Words, addressed apparently to s.p.a.ce, though really to the invisible foe, were vain, and the boys fished on; but they did not take home many prawns for Mrs Burnet to have cooked for their tea.
The very next day, though, they had their revenge, for they came upon the lad toiling homeward, shouldering a couple of heavy oars, a boat mast and yard, and the lug-sail rolled round them, and lashed so as to form a big bundle, as much as he could carry; and, consequent upon his scarlet face, Vince saluted him with:
"Hullo, Lobster!"
That name went like an arrow to the mark, and pierced right through the armour of dense stupidity in which the boy was clad. Lobster! That fitted with his father's weakness and the jeering remarks he had often heard made by neighbours; and ever after the name stuck, and irritated him whenever it was used.

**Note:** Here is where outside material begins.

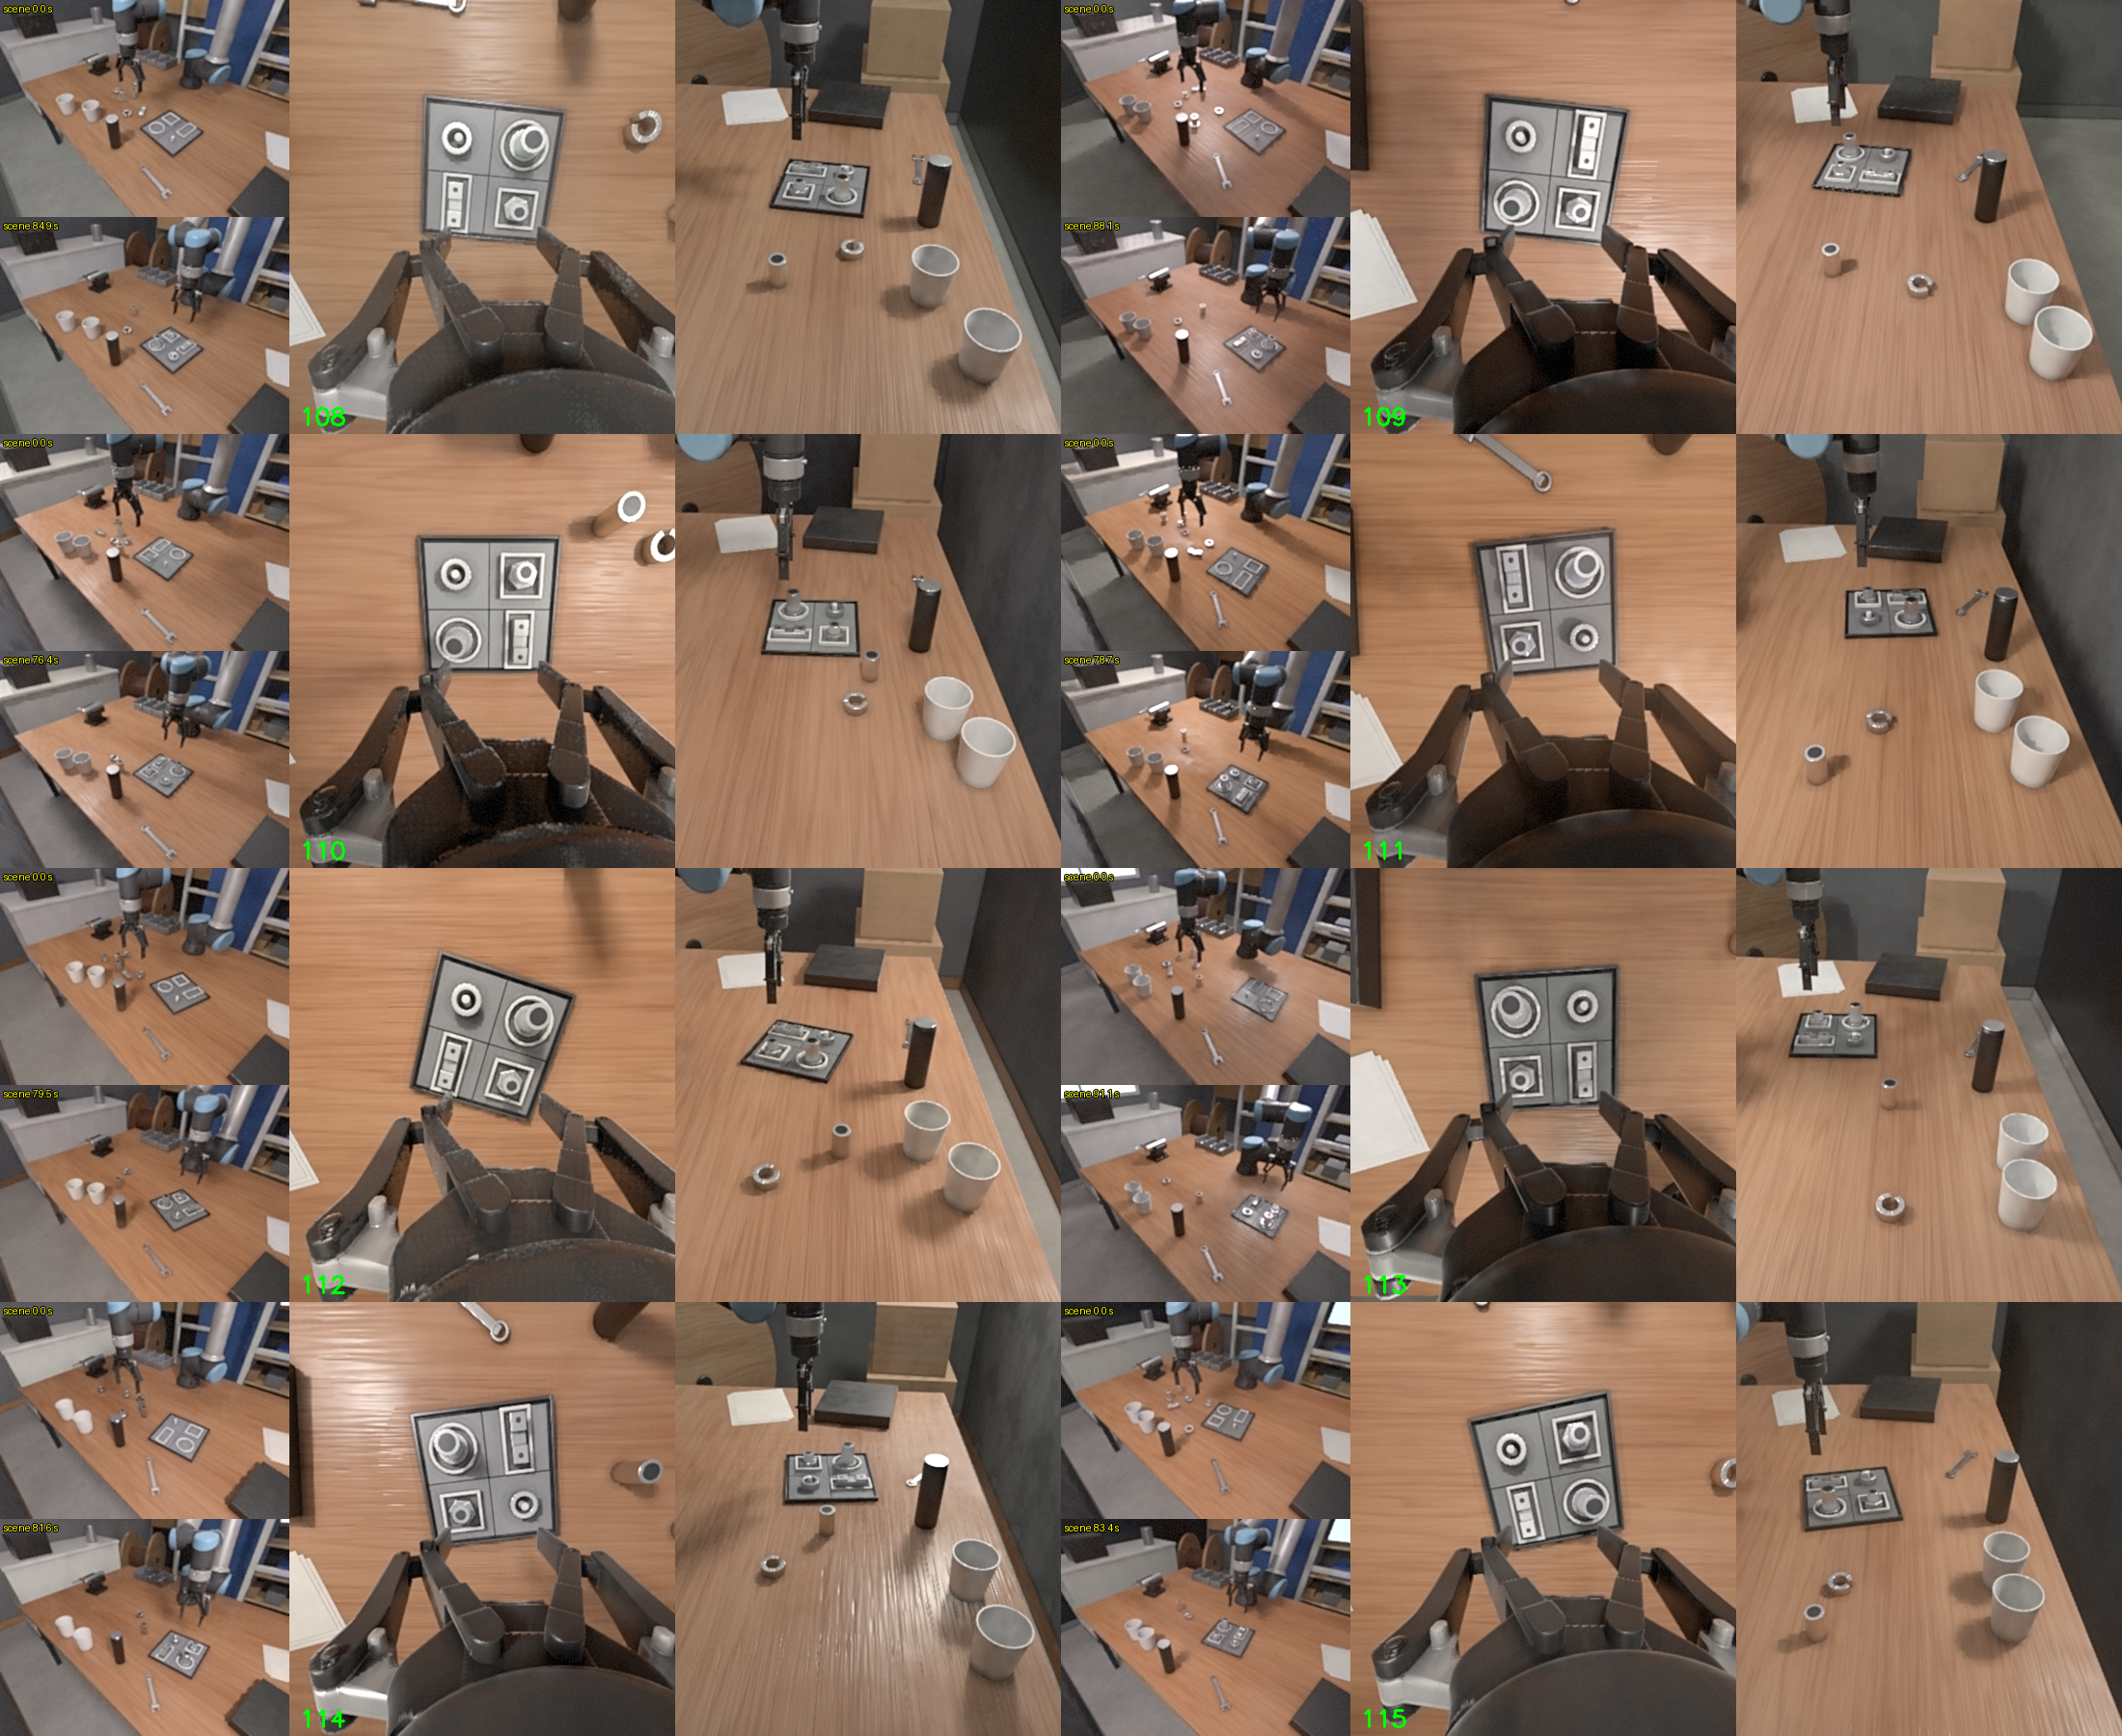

It was used on the morning when Vince was thinking deeply of the discovery of the previous day, and going over to Sir Francis Ladelle's for his lessons with Mike. As we have said, he was saluted with coa.r.s.e, jeering laughter, and the contemptuous utterance of the words "Going to school?"
Being excited, Vince turned sharply upon the great hulking lad, and his eyes began to blaze war, but with a laugh he only fell back on the nickname.
"Hullo, Lobster!" he cried: "that you?" and went on.
Carnach junior doubled his fists, and looked as if he were going to attack; but Vince, strong in the consciousness that he could at any time thrash the great lad, walked on with his books, heedless of the fact that he was followed at a distance, for his head was full of kegs and bales neatly done up in canvas, standing in good-sized stacks.